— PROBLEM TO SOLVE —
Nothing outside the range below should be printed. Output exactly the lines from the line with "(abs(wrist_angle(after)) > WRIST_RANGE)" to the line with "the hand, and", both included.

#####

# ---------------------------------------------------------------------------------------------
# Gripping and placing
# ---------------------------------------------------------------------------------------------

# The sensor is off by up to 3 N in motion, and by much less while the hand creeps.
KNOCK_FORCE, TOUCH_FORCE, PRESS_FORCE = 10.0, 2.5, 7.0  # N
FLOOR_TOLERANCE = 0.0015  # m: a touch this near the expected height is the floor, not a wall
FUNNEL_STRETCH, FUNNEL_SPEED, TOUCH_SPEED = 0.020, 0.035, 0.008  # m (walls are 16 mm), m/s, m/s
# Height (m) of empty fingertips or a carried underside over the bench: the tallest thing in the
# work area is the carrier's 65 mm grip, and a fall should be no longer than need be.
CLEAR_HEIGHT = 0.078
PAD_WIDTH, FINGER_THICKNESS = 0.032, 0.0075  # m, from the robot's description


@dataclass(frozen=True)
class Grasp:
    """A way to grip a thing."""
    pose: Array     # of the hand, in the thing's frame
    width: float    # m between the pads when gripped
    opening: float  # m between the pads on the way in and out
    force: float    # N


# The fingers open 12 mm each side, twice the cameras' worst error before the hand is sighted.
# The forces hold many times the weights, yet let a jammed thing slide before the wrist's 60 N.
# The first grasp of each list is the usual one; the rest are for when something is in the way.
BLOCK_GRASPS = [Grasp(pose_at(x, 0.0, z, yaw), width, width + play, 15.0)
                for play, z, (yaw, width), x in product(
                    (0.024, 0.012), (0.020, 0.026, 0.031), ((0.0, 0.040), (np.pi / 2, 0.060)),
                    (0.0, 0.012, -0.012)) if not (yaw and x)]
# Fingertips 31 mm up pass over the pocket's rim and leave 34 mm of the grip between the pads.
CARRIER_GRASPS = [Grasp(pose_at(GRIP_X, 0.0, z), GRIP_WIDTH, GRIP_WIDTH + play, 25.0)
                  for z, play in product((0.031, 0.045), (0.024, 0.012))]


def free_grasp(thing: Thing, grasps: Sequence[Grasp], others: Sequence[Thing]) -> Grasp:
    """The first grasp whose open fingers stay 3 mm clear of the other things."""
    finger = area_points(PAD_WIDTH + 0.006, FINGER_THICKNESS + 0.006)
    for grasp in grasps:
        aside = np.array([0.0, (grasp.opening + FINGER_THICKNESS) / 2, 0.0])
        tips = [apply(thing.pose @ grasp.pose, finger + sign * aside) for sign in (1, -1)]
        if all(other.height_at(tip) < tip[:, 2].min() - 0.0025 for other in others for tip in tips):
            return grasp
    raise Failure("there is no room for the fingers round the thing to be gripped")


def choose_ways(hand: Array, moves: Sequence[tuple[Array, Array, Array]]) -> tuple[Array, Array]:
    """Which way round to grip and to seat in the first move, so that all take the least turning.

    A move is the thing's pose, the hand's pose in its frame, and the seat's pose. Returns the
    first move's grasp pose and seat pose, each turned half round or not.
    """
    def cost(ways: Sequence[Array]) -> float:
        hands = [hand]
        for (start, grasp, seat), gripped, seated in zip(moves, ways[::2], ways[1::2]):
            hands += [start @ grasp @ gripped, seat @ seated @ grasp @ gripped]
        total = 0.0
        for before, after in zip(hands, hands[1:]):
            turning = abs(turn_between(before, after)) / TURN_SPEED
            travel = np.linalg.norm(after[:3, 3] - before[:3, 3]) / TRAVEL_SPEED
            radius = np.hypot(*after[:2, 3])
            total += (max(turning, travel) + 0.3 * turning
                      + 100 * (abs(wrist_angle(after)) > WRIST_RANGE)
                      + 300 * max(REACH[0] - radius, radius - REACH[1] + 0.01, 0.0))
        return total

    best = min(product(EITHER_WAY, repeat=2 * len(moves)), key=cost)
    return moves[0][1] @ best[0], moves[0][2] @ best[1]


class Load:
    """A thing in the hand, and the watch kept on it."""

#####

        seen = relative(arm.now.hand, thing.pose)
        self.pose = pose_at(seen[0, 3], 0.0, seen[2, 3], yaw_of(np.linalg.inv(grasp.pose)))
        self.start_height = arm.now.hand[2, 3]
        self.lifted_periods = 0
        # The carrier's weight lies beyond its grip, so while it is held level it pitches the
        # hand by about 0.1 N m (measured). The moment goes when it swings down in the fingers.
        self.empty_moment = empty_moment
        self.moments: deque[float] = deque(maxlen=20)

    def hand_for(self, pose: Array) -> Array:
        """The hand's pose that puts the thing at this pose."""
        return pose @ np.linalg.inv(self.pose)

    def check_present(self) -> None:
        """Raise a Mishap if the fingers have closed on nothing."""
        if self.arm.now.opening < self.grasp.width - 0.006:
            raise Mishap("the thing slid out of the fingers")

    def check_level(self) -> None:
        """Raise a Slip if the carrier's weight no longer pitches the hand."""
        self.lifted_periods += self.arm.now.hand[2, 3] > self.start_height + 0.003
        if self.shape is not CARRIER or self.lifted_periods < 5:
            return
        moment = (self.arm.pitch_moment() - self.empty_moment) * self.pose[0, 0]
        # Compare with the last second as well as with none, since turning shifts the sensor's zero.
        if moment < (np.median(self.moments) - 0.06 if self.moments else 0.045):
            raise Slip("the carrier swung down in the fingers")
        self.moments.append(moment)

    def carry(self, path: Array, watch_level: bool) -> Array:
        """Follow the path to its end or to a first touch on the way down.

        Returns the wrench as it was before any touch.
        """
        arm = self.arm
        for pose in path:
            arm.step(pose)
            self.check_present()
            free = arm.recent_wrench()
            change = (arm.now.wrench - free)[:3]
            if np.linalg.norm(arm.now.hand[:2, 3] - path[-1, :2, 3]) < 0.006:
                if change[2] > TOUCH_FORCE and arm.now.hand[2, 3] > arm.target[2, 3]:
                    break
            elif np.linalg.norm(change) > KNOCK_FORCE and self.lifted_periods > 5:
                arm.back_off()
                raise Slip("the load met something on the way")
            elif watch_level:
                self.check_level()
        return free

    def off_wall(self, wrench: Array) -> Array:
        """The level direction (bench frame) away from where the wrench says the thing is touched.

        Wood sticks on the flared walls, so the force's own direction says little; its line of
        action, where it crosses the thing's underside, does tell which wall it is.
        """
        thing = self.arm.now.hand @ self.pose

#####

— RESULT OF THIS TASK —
                      + 100 * (abs(wrist_angle(after)) > WRIST_RANGE)
                      + 300 * max(REACH[0] - radius, radius - REACH[1] + 0.01, 0.0))
        return total

    best = min(product(EITHER_WAY, repeat=2 * len(moves)), key=cost)
    return moves[0][1] @ best[0], moves[0][2] @ best[1]


class Load:
    """A thing in the hand, and the watch kept on it."""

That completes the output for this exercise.